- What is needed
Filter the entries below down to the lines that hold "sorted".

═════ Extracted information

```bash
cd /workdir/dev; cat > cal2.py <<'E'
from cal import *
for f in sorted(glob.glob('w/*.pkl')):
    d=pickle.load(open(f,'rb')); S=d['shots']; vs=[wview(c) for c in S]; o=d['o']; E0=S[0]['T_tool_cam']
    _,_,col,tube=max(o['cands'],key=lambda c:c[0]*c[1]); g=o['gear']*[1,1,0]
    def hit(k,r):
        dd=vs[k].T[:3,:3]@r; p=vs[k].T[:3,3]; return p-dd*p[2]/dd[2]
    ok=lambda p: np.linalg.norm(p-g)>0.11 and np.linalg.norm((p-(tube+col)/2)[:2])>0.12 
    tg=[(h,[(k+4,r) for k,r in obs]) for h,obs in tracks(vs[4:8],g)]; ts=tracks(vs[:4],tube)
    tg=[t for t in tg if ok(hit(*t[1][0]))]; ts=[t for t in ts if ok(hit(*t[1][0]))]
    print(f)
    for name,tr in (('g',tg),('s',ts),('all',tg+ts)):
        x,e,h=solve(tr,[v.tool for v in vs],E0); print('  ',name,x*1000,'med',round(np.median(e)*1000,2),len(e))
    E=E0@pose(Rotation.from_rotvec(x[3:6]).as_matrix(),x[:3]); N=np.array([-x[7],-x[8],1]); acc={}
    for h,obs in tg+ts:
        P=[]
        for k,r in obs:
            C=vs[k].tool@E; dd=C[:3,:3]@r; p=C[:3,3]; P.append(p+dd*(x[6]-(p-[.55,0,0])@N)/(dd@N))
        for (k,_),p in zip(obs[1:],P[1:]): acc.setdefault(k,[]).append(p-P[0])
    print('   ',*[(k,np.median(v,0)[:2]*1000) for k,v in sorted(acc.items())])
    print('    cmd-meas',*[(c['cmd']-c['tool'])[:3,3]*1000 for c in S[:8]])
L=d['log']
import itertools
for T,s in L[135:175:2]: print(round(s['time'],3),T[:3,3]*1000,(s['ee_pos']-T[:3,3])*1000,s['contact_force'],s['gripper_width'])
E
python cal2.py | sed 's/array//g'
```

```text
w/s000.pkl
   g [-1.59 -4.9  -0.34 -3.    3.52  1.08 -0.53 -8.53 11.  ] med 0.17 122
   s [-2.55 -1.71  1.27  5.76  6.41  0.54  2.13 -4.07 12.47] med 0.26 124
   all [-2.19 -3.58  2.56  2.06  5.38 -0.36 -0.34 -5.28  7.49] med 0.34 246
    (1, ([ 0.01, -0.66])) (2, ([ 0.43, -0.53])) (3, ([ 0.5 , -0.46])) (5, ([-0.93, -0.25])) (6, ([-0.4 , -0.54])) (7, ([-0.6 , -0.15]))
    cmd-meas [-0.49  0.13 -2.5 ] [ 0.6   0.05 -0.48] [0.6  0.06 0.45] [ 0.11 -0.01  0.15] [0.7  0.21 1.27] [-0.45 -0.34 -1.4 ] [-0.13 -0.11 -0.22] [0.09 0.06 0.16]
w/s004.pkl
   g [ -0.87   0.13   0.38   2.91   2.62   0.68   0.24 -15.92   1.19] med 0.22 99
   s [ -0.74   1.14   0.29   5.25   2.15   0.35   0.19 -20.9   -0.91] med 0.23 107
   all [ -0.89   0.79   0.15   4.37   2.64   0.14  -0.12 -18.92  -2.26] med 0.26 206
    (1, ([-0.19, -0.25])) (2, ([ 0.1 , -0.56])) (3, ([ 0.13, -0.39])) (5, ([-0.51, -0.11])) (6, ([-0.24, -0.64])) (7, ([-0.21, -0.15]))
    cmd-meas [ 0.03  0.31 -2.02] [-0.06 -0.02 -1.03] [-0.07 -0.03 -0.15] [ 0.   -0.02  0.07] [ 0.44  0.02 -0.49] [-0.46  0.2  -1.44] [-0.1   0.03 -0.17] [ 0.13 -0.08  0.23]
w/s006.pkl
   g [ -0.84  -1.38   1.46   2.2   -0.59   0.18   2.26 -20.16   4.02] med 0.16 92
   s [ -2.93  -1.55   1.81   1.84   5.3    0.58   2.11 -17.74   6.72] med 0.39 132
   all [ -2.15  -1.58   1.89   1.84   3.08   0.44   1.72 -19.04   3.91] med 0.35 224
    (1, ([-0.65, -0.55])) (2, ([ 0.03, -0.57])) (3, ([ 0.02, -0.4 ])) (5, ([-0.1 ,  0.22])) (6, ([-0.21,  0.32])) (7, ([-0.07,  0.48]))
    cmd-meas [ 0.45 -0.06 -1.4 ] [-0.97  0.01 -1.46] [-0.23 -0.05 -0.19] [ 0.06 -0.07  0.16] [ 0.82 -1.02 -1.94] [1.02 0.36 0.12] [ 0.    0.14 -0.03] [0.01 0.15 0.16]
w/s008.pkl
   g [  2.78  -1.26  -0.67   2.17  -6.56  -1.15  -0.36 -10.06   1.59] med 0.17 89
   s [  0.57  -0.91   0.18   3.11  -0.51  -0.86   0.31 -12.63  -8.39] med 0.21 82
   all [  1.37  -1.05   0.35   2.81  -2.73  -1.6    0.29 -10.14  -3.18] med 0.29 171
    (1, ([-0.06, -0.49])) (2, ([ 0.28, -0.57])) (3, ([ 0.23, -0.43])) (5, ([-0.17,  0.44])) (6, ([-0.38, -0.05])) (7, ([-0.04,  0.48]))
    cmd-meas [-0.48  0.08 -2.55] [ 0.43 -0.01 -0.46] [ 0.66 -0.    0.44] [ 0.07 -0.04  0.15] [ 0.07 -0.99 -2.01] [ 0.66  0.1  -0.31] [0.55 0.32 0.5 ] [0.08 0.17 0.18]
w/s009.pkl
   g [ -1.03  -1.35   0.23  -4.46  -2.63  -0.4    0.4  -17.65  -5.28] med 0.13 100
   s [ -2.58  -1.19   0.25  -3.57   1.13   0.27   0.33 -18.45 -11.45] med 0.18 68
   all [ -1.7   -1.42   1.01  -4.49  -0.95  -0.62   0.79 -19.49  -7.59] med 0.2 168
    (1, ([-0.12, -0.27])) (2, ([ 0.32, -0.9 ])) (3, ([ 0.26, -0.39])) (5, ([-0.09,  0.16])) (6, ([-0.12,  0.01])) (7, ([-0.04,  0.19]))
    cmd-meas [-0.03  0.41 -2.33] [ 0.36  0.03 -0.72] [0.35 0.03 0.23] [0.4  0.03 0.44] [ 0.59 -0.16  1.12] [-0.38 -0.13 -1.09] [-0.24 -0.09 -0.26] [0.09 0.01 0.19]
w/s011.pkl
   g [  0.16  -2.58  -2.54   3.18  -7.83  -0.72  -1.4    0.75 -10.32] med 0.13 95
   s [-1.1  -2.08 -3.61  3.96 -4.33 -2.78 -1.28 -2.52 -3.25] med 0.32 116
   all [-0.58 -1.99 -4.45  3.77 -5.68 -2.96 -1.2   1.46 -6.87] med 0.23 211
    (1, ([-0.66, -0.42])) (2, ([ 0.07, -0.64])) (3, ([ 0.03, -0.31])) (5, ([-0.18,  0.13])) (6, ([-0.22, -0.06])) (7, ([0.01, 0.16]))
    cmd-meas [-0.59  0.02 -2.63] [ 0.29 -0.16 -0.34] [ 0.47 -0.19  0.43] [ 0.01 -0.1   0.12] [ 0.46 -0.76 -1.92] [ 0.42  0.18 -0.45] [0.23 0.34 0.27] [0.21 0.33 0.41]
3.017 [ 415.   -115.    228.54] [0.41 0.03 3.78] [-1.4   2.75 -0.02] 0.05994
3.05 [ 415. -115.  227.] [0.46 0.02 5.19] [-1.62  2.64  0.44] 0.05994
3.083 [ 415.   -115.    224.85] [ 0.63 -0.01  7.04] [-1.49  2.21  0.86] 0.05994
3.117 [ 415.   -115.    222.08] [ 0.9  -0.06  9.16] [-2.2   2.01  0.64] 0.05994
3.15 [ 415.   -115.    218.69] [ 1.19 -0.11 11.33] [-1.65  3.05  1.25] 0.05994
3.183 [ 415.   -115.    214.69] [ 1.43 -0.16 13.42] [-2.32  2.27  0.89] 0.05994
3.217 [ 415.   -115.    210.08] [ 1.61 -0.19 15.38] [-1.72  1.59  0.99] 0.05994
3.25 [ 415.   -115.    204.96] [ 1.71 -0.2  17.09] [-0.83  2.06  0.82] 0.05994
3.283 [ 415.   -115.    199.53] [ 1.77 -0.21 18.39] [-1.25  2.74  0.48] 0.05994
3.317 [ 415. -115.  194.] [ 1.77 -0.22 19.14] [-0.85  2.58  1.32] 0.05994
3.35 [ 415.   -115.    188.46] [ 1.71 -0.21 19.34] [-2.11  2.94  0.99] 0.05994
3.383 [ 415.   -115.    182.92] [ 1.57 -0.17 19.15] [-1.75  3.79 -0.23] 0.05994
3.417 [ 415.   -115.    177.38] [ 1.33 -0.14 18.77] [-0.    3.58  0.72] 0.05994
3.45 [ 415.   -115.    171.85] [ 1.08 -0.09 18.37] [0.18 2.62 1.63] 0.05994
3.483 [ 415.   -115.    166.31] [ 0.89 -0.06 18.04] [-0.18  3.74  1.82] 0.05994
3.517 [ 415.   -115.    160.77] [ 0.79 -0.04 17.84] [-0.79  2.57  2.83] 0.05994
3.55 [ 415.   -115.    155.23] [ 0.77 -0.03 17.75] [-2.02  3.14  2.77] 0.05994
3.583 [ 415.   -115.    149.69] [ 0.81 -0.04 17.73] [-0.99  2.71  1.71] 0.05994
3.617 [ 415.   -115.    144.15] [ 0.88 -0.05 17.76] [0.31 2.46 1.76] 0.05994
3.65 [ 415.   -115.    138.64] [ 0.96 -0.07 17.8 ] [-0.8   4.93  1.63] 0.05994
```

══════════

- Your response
for f in sorted(glob.glob('w/*.pkl')):
    print('   ',*[(k,np.median(v,0)[:2]*1000) for k,v in sorted(acc.items())])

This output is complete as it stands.